Liebe Leunaer,
seit mehr als einem Jahr gibt es die AfD-Fraktion im Stadtrat und seit mehr als einem Jahr berichten wir über unsere Auffassungen, teilen unsere Meinung mit, veröffentlichen wir im Stadtanzeiger. Zumindest haben wir es versucht.
Gottseidank hat Sie die ortseigne Zensur davor bewahrt, Schlimmes zu lesen. Es passt eben nicht jedem, was wir sagen und dass wir etwas sagen.

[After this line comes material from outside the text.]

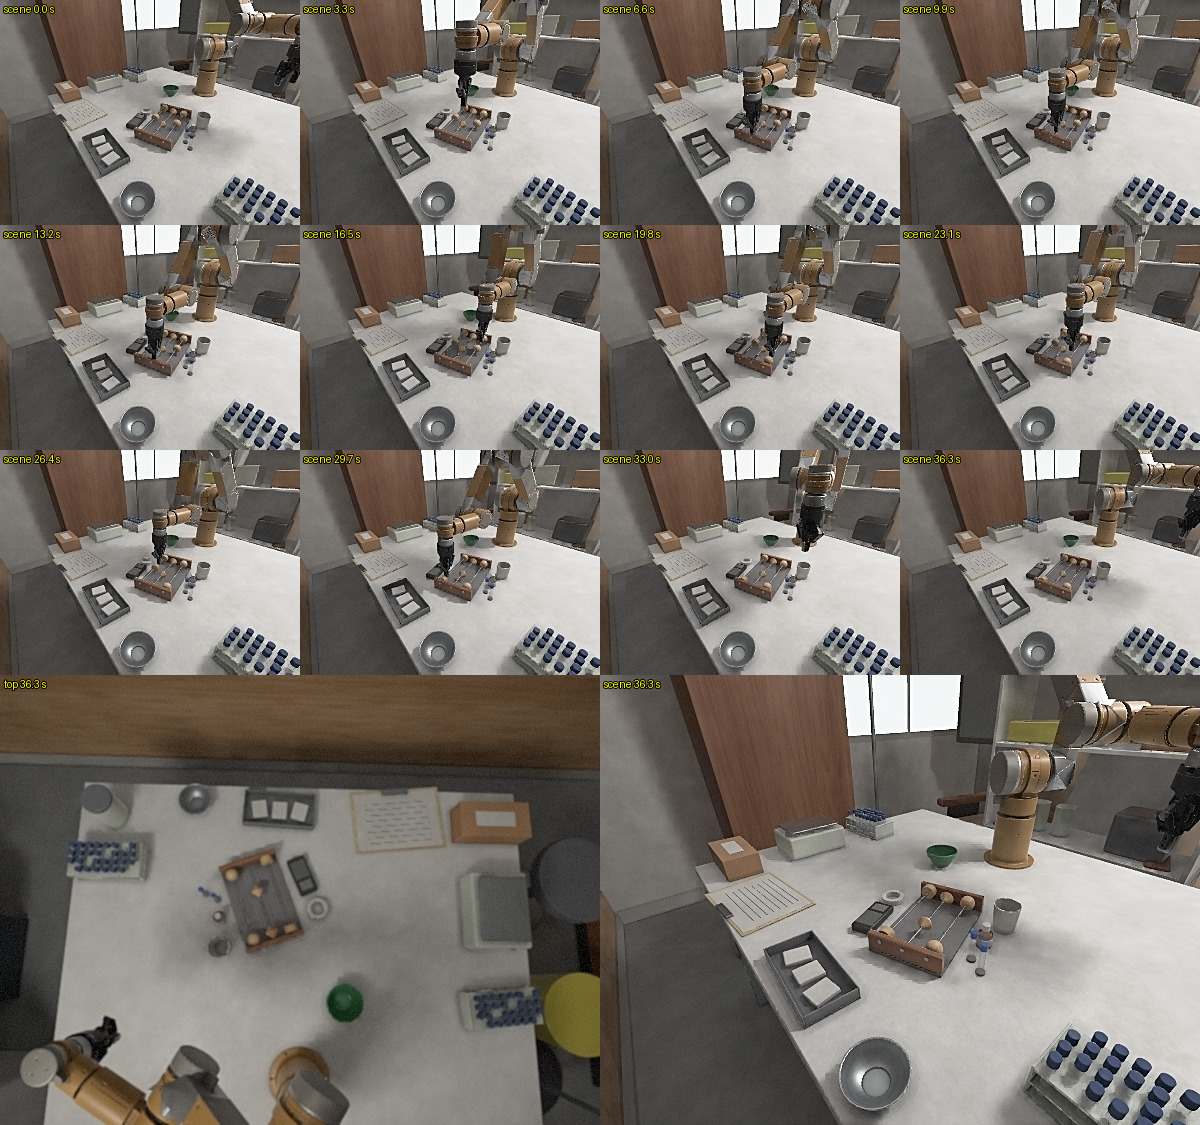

Nun gibt es eine Initiative, den Inhalt des Stadtanzeigers zu verändern. Bestimmt wird hierzu ein Euphemismus (beschönigender Ausdruck) gebraucht werden, um das Eigentliche zu verschleiern, dass man es satt hat, den „ungeliebten“ Stadträten ein Podium der Öffentlichkeit zu bieten.
In Leuna ist nicht alles Gold, was glänzt. Das wird keiner bestreiten. Nur allzu offen sollte man das nicht sagen. Geschätzt werden Schönmalerei und Lobpreisung. Ob nun der neue Stadtanzeiger die lokale Schriftwerdung des Eskapismus sein wird – Bezeichnung für den Hang zur Flucht aus der Wirklichkeit, Zerstreuungs- und Vergnügungssucht sowie neurotischer Abwehr von unerfreulichen Aspekten und Anforderungen der Realität – wissen wir nicht.
Bestimmt hat niemand die Absicht, die Meinungsfreiheit einzuschränken. Bestimmt hat niemand die Absicht, Kritik zu unterbinden. Bestimmt hat niemand die Absicht, der AfD-Fraktion zu verbieten, im Stadtanzeiger zu veröffentlichen.
Doch wie sagte einst der spitzbärtige Walter U., ehemaliger Namenspatron des hiesigen Chemiewerks: „…niemand hat die Absicht…“
Udo Bilkenroth
PS: Heutzutage muss oder sollte man auf gendergerechte Sprache achten. Fanatiker meinen, bereits das Wort „niemand“ sei nicht gendergerecht. Zwar klingt „niefrau“ irgendwie komisch, bringt die Sache aber auf den Punkt.
PPS: Wie soll der freie Platz im Stadtanzeiger genutzt werden, wenn die Fraktionen, die gewählten Stadträte nicht mehr veröffentlichen dürfen? Ganzseitige Fotos von „niefrau“?